Previous job: Professional athlete
Family: Wife, Sonya; sons, Stephen and Seth; daughter, Sydel
Last book read: Bible
CDs he listens to most: CD of my church choir
In an effort to reconnect Charlotte with pro basketball, the NBA expansion Bobcats have promoted to an executive position the first expansion-draft pick by the city's now-departed Hornets.
Dell Curry was named the Bobcats' director of basketball relations after a 16-year career in the NBA, including a 10-year stint with the Hornets. The Virginia Tech graduate, who kept his home in Charlotte even after moving on to the Milwaukee Bucks and Toronto Raptors, established the Dell Curry Foundation in 1988 to offer skill-based programs and group-living arrangements to youth and young adults. His foundation has opened five reading and learning centers in Charlotte.
In his new role, Curry will be an integral member of the Bobcats community relations, public relations, sales, and marketing efforts. He also will serve as an adviser and scout on the team's basketball operations staff.
Curry recently spoke about his new position.Curry
What is the biggest challenge of your new position?
It is going to be learning the front office as a whole. Having been an NBA player for the past 16 years, usually the only time you go in the front office is when you've got a big problem (laughs).

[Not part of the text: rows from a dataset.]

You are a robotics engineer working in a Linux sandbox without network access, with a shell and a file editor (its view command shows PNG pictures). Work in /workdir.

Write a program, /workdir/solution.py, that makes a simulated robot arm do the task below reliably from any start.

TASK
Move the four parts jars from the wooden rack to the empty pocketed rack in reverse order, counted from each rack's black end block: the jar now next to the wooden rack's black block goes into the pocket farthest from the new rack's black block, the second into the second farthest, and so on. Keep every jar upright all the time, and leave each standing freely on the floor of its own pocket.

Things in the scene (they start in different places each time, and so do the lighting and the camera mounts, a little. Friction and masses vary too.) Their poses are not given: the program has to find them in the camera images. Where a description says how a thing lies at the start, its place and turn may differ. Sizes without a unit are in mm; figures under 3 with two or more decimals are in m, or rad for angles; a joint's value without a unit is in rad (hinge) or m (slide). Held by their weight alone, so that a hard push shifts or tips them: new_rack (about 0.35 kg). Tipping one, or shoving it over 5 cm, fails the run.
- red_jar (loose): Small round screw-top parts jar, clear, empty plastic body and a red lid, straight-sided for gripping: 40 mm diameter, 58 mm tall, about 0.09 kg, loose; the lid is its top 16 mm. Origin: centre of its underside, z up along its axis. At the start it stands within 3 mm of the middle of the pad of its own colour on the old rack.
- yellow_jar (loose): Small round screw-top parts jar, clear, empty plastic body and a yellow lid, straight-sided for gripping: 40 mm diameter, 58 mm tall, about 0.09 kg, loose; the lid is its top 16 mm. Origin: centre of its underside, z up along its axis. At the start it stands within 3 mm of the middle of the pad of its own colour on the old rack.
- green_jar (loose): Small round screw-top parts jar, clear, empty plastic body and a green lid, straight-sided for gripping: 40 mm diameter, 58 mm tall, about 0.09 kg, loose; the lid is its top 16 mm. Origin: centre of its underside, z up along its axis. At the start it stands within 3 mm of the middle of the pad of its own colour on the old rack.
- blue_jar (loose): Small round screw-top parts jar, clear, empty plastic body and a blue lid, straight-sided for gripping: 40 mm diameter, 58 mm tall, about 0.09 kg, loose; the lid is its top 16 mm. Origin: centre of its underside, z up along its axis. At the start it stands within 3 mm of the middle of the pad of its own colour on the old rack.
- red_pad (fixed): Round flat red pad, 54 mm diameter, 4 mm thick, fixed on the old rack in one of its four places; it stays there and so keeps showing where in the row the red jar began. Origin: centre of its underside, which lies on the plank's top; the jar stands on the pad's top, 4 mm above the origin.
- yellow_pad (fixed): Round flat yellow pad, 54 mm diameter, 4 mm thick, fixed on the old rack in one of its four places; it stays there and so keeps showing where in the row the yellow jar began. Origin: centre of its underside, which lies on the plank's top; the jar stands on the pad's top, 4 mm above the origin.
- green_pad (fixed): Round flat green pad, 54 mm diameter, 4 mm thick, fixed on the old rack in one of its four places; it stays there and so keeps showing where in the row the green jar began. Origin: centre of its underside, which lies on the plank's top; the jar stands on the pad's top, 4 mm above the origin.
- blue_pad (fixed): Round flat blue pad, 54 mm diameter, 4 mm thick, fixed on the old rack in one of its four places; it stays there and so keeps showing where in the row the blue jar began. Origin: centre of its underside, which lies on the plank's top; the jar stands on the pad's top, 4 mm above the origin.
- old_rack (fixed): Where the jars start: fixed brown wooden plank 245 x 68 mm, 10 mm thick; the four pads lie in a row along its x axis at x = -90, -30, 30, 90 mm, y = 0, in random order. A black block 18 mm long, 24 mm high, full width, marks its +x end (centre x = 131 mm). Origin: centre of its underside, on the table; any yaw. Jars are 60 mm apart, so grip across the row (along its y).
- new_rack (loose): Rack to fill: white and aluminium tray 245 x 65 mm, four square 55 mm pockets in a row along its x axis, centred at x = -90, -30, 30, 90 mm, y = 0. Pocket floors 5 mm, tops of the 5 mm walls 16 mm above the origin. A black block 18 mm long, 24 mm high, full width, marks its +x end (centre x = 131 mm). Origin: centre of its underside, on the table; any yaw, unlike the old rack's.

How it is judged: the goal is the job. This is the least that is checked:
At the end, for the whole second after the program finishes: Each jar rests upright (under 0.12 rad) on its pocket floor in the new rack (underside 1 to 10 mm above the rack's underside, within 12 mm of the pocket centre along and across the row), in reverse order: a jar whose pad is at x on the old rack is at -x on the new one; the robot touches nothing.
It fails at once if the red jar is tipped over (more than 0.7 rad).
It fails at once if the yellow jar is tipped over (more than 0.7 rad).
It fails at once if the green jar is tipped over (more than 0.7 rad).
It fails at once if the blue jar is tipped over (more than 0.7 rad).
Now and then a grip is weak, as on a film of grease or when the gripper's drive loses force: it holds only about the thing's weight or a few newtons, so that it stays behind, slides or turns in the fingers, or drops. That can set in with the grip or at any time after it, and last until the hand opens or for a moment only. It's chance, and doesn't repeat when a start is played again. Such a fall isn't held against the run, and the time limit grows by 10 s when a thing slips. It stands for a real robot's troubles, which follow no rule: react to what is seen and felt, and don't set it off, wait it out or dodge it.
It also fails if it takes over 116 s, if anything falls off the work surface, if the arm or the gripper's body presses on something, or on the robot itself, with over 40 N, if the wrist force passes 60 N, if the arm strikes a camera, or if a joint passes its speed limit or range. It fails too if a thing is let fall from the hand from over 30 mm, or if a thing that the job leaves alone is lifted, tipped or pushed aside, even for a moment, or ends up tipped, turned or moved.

Going in and learning how that office runs and the responsibilities that I will have will definitely be my biggest challenge.
What are your strengths?
Here in this community, I know the people of Charlotte. They know me from playing here so many years, so I'm a recognizable person to them. Also, I know the NBA, and I know what type of players it takes to have a successful organization both on and off the court. I will also bring new excitement to a new team.
What areas do you want to improve in?
I want to actively participate in getting the public aware of the type of organization that Bobcats owner Robert Johnson and Bobcats executive vice president Ed Tapscott want to have here in Charlotte. After the Hornets left, the city has taken on a kind of disgruntled feeling. We need to make the public and this city aware that this is a very different organization with very different people, morals and values.
What are two things you wish you could change about the sports business?
One thing is that everyone needs to remember it is a sport and it is just a game. It's meant as pure entertainment and it's meant for people to come out and enjoy. Secondly, I think the athletes themselves need to change. Athletes need to respect their game, learn the history of their game and value what they're doing. More athletes need to really appreciate the special opportunity they have to play professional sports.
What recent accomplishment are you most proud of?
I had the opportunity to play 16 years in the NBA and to provide a good living for myself and for my family. Also, I spoke to the North Carolina men's basketball team recently and I said, "Fellas, whatever you do, get your degree. That carries a lot of weight. To have an education and a degree shows your team what type of work ethic you have." I'm real proud that I have a degree.
When you're not working, what do you do in your spare time?
I have three children, and they're all very involved in athletics. The majority of my time is spent with my family and athletic events. And, I love to play golf. My best game is a 73.
Alisha Puckett is research associate for The Sports Business Daily, an affiliated publication.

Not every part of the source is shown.